Pusat Perbelanjaan Pulih, Ritel Masih Hadapi Tantangan
Pusat belanja mulai pulih. Sejalan dengan itu, tantangan pasar ritel masih besar seiring perubahan perilaku konsumen dan daya beli.
Oleh
BM LUKITA GRAHADYARINI
·3 menit baca
JAKARTA, KOMPAS — Kinerja pusat perbelanjaan dilaporkan mulai pulih. Sejalan dengan itu, industri ritel menunjukkan tren membaik, meski dihadapkan sejumlah tantangan pergeseran pasar.
Ketua Umum Asosiasi Pengelola Pusat Belanja Indonesia (APPBI) Alphonzus Widjaja mengemukakan, tingkat kunjungan ke pusat perbelanjaan terus meningkat sejak Ramadhan dan Idul Fitri tahun 2022. Ini sejalan dengan terkendalinya penyebaran Covid-19 dan berbagai pelonggaran yang diberikan pemerintah.

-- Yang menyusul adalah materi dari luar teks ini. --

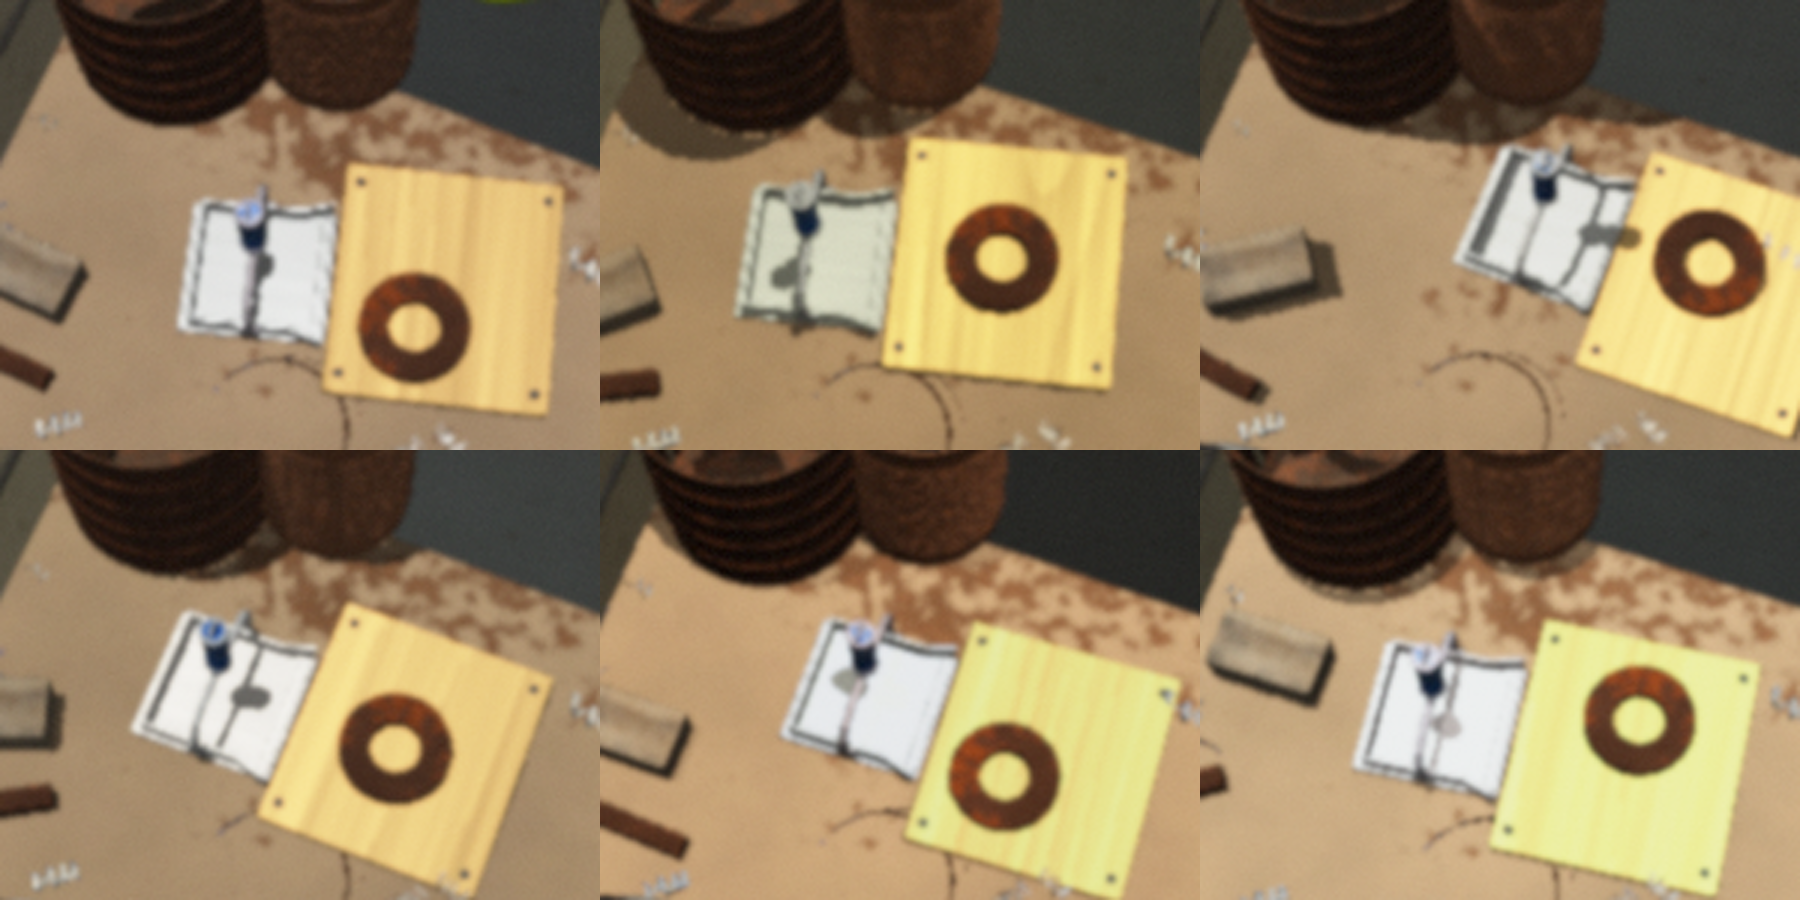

“Saat ini, bahkan tingkat kunjungan di beberapa pusat perbelanjaan telah mencapai 100 persen pada waktu-waktu tertentu,” kata Alphonzus, saat dihubungi di Jakarta, Selasa (20/9/2022).
Ia memprediksi, rata-rata tingkat kunjungan ke pusat perbelanjaan hingga akhir tahun 2022 akan mencapai 80-90 persen. Kondisi ini jauh lebih baik dibandingkan tingkat kunjungan pada tahun 2020 yang hanya sekitar 50 persen dan tahun 2021 sekitar 60 persen.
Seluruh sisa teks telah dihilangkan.